The study claimed that when Bangladesh graduates from the LDC category, it will be required to offer duty-free quota-free market access to India under the current South Asian Free Trade Area negotiation. So, after 2026, the removal of tariffs under the CEPA agreement will not have a significant impact. 

The study also found that the CEPA would increase Bangladesh’s GDP by 1.72 percent and India’s by 0.03 percent, while promoting Bangladesh’s prospects for attracting larger investment from India. The CEPA has the potential to go beyond enhanced goods trade and can carve open economic opportunities including connectivity, new markets, investment, finance, technology transfer, and cooperation and partnership. Both countries would gain from continued trade liberalisation and streamlining of border transactions through trade facilitation and improved physical connectivity. According to Selim Raihan, one of the authors of the joint feasibility study, “negotiations for CEPA should start without further delay” to ensure that both countries can take advantage of the benefits of closer economic cooperation.

Losses from the CEPA deal

Bangladesh will lose tariff revenue

Bangladesh is expected to experience a loss of tariff revenue, as imports from India are typically subjected to an average tariff rate of 20 percent, which generates about $2 billion for the state coffers. Once the CEPA is signed, this revenue will be lost, according to MA Razzaque, the research director of the Policy Research Institute of Bangladesh.

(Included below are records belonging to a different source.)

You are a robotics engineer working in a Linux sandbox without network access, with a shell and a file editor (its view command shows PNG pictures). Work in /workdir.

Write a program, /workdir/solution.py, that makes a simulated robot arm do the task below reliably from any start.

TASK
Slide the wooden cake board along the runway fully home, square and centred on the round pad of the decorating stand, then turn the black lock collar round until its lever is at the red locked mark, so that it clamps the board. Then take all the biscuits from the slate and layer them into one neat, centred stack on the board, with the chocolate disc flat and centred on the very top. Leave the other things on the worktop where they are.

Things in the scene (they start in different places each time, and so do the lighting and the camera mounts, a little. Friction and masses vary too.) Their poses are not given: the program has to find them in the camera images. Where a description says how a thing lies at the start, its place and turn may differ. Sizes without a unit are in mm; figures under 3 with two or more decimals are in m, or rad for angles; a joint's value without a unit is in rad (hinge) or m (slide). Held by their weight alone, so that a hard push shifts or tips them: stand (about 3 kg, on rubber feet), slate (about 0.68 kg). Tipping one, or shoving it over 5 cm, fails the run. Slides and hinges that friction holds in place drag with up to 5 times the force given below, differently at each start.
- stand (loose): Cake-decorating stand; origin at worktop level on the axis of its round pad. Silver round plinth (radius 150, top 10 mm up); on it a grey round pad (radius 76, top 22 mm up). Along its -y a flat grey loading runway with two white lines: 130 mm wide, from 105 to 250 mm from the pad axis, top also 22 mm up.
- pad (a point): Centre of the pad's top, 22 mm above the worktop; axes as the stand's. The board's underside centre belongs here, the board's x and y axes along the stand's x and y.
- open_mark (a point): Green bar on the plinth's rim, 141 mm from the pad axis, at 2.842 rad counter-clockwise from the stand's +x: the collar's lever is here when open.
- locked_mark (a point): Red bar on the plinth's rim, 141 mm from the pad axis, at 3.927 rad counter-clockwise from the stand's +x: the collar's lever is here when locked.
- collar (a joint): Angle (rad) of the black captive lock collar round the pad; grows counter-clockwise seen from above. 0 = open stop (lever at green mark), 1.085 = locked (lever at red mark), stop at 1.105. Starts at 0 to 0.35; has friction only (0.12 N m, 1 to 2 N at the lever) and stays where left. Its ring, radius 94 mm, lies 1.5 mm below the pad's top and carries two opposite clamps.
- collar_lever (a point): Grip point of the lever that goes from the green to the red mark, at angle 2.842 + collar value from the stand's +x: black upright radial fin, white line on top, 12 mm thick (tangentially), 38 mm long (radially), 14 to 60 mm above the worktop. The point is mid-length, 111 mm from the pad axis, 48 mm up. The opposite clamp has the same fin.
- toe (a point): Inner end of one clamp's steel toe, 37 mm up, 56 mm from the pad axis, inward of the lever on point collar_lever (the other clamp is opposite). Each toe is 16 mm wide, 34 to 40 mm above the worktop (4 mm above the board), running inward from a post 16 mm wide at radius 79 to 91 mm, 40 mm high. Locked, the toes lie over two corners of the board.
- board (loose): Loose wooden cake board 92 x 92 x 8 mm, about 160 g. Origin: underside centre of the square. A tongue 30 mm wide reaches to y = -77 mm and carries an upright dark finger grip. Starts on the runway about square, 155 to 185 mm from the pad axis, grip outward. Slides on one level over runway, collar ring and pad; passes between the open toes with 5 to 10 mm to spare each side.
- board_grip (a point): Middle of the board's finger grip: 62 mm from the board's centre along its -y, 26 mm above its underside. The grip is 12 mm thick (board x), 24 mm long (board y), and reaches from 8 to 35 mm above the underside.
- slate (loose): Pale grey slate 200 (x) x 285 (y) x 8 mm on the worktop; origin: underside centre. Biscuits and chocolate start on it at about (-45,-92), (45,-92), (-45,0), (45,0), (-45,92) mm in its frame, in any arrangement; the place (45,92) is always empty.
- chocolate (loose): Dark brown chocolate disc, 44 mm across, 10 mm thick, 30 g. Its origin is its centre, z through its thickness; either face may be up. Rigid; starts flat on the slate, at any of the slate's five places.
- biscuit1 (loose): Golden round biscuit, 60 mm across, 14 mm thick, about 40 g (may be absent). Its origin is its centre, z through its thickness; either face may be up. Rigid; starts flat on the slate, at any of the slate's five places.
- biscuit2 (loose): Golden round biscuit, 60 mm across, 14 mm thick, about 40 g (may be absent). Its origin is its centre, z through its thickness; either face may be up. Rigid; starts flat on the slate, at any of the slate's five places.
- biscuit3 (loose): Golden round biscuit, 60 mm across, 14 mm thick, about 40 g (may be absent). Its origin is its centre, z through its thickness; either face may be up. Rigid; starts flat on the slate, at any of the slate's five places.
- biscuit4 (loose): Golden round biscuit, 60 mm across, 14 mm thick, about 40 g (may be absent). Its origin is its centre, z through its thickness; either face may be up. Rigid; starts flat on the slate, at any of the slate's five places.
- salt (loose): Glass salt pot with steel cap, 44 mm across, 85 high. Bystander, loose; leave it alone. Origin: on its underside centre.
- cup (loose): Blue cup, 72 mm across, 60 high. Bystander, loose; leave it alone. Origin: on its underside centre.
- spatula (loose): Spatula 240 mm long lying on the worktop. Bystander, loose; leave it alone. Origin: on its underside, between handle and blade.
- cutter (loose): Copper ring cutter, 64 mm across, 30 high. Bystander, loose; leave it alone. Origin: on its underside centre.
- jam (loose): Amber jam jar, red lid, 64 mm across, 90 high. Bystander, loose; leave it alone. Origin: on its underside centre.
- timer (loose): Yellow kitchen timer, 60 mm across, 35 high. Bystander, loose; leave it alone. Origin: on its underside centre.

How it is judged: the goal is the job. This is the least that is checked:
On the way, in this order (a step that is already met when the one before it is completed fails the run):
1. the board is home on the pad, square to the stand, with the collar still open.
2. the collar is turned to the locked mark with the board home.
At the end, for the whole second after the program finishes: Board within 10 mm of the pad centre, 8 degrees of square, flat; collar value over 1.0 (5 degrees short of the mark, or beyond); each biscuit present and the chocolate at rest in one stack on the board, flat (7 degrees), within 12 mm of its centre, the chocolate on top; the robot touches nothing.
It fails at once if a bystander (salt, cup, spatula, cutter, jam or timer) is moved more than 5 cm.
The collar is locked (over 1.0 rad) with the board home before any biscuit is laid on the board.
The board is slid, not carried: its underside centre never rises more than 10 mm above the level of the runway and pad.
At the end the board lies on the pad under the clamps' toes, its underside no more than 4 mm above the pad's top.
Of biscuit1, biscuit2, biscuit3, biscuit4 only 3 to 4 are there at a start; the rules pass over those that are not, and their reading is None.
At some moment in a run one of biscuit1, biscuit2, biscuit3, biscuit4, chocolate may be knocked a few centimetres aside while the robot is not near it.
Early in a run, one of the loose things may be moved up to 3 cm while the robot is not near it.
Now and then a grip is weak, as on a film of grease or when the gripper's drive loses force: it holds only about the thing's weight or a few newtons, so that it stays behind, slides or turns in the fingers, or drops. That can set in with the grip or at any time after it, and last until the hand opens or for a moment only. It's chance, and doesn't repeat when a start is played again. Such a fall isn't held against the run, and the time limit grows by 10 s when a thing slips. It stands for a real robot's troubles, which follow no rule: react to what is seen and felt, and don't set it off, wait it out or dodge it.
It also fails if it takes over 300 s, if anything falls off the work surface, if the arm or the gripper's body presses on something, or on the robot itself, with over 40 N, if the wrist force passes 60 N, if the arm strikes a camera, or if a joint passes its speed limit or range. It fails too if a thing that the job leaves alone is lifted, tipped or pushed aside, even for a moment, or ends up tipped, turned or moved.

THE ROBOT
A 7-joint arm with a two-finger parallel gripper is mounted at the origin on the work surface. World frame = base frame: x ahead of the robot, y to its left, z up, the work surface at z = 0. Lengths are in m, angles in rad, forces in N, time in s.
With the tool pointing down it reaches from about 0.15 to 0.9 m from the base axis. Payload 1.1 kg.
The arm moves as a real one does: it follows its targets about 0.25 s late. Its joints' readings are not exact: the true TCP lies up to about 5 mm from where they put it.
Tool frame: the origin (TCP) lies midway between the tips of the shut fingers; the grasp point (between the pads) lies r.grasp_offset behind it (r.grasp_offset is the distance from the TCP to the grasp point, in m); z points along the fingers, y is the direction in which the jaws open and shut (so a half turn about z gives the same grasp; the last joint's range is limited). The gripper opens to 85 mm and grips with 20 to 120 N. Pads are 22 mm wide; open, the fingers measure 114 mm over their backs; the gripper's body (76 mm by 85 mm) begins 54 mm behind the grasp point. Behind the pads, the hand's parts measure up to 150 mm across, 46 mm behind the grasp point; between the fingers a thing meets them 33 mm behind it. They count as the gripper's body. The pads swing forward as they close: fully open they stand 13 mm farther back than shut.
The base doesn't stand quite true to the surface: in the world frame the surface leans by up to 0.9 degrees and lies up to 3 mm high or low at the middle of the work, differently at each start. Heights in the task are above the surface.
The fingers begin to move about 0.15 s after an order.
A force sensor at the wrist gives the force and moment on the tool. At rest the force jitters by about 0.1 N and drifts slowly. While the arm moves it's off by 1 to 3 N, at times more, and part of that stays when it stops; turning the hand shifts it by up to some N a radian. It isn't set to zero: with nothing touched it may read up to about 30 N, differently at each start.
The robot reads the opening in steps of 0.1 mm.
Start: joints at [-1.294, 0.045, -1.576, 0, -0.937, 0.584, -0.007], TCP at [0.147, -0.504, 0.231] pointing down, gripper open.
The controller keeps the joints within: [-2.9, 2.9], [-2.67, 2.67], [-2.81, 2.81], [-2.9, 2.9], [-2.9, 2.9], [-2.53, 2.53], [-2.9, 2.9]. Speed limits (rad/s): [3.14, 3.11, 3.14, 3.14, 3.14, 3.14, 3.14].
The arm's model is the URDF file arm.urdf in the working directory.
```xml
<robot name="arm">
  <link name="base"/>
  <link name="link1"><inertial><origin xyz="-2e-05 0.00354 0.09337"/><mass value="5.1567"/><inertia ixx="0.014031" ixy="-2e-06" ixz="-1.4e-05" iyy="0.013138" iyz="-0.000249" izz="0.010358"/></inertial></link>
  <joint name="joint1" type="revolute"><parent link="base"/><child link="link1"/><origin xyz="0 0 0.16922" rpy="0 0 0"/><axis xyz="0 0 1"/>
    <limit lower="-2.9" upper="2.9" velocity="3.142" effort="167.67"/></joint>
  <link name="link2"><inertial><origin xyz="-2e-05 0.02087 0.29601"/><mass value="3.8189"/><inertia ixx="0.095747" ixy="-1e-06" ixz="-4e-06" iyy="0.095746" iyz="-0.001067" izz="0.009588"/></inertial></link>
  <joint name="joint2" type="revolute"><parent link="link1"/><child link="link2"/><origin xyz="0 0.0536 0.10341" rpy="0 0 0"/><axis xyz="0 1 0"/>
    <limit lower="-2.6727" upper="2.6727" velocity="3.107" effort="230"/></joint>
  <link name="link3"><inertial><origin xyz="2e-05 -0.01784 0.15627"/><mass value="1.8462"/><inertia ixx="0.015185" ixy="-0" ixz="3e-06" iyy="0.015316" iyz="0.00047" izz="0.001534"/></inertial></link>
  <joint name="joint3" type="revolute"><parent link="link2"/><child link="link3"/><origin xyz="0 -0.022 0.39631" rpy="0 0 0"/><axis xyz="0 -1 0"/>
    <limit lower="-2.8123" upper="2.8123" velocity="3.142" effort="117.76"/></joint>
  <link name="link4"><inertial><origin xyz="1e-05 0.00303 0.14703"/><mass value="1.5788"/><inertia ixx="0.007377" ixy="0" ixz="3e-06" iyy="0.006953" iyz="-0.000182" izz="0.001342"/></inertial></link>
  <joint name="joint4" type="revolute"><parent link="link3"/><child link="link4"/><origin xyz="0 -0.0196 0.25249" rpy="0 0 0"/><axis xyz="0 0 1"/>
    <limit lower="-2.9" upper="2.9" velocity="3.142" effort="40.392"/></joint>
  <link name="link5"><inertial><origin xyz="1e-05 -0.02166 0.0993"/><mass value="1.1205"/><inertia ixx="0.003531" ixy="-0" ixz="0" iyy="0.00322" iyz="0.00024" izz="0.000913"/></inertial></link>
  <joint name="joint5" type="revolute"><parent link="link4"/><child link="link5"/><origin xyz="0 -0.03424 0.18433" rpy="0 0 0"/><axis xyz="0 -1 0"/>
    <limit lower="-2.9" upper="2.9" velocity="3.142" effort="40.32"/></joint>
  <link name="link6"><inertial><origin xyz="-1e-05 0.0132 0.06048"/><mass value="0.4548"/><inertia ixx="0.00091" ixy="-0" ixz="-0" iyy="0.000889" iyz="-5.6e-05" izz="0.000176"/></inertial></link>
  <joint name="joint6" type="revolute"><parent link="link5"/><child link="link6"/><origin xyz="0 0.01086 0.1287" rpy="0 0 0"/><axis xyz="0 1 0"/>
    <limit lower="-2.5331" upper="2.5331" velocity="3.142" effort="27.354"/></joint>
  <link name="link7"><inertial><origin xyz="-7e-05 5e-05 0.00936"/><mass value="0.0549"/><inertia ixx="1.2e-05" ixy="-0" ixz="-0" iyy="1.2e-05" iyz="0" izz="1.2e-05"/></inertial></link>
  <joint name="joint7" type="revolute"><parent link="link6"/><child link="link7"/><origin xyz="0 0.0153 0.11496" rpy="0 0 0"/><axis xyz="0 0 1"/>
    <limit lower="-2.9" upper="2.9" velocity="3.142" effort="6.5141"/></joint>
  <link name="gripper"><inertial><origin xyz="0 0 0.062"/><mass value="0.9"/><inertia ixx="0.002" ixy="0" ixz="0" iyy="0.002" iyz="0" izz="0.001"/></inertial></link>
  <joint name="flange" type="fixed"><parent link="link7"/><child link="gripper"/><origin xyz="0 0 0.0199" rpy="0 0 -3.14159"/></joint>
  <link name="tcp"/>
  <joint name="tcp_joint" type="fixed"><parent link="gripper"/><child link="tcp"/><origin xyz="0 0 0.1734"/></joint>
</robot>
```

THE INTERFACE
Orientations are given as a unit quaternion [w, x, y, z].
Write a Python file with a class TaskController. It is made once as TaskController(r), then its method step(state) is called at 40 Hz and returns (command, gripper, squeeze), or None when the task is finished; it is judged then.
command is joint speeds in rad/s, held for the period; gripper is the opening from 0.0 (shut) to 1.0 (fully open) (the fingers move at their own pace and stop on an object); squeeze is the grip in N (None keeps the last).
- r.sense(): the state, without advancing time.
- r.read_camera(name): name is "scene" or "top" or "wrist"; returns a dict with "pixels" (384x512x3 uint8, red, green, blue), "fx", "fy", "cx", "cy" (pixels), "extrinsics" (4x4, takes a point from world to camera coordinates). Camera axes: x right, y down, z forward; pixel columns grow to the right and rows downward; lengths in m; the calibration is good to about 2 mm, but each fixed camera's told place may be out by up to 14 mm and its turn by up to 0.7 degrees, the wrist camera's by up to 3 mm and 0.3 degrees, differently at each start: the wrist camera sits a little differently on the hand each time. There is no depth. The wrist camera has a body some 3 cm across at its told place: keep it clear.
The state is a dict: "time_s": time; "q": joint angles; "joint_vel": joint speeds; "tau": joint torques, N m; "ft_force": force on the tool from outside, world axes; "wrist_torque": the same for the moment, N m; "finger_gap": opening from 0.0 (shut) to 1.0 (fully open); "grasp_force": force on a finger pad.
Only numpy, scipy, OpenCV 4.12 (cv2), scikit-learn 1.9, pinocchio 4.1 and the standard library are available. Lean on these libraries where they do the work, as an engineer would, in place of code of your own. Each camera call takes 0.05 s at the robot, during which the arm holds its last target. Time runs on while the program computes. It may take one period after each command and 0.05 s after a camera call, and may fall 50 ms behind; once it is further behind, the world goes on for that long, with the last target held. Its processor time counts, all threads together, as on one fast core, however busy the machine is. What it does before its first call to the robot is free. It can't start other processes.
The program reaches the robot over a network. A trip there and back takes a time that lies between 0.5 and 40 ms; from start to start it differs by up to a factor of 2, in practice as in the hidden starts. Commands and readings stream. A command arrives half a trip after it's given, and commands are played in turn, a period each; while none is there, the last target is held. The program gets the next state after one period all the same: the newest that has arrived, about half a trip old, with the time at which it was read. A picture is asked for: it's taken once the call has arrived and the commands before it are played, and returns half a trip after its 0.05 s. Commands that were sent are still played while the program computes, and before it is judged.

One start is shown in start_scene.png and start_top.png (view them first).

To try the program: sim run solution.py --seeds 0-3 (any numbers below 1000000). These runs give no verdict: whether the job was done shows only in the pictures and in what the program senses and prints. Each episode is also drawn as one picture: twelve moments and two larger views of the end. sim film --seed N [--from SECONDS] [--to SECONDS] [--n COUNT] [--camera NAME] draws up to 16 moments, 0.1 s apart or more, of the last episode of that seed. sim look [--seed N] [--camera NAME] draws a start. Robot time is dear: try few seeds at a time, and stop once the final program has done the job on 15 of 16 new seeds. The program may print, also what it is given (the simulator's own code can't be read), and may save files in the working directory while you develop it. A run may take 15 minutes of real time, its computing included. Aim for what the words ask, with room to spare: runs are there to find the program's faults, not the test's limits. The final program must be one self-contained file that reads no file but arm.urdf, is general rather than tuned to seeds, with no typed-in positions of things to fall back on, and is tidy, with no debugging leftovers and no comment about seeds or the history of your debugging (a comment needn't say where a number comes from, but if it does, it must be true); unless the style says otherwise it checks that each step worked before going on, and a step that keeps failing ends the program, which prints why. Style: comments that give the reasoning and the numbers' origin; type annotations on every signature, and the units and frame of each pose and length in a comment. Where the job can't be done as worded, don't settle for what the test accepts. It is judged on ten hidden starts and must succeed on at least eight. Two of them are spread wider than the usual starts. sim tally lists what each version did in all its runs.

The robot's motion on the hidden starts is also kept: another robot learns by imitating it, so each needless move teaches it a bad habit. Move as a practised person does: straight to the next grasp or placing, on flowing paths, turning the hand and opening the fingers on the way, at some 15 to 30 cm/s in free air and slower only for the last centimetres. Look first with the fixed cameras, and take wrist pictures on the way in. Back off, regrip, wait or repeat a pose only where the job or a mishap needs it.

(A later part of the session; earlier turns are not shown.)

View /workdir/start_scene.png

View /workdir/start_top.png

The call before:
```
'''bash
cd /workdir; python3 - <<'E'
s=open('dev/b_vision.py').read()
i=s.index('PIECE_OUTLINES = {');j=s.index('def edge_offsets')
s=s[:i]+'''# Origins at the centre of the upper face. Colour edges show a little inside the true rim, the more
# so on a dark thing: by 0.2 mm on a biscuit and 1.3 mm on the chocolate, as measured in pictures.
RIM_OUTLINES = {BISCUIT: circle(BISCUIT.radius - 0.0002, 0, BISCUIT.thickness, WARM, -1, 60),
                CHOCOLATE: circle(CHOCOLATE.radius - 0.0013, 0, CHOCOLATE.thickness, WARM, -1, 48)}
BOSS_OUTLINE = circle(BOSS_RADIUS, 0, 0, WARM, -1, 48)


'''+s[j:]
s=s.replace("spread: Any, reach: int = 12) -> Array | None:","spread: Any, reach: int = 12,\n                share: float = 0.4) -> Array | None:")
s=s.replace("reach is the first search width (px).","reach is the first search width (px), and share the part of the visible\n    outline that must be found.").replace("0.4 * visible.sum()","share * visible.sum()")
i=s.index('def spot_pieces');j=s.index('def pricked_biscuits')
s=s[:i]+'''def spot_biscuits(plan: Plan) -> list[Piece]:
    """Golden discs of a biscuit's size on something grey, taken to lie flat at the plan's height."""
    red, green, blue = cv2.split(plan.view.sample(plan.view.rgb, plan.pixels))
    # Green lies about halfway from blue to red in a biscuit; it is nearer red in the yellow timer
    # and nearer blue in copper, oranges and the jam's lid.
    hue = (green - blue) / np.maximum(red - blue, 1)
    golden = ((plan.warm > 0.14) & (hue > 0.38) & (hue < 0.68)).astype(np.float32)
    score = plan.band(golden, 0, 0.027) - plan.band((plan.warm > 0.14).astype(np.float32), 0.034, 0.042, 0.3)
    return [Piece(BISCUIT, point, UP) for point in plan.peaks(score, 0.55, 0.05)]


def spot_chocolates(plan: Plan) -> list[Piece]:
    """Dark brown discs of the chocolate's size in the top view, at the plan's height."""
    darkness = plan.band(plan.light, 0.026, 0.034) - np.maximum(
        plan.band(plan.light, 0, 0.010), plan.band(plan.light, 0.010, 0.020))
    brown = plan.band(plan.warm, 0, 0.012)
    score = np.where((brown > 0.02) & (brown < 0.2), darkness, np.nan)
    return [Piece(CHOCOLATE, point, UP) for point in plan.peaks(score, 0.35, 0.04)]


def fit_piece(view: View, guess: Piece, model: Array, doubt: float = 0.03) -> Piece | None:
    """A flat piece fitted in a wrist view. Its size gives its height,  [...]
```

If Bangladesh were to sign a free trade agreement with India without changing the current high tariff rates, it could lead to significant trade diversion effects. This could potentially result in a loss of trade worth $700 million, which is the trade currently taking place with other countries but could be lost due to preferential tariffs given to one country, Razzaque explained.

Which industries will be affected?

The study noted that certain industries in both countries will be impacted by the proposed trade pact. In Bangladesh, these industries may include coal, dairy products, metal products, transport equipment, petroleum and coal products, paper products, publishing, electronics equipment, and mineral products. Meanwhile, in India, the affected sectors could include leather products, apparel, meat products, and vegetable oils and fats.

To mitigate the impact, experts recommend that both countries identify specific sectors and negotiate to include them in the sensitive list for a defined period of time.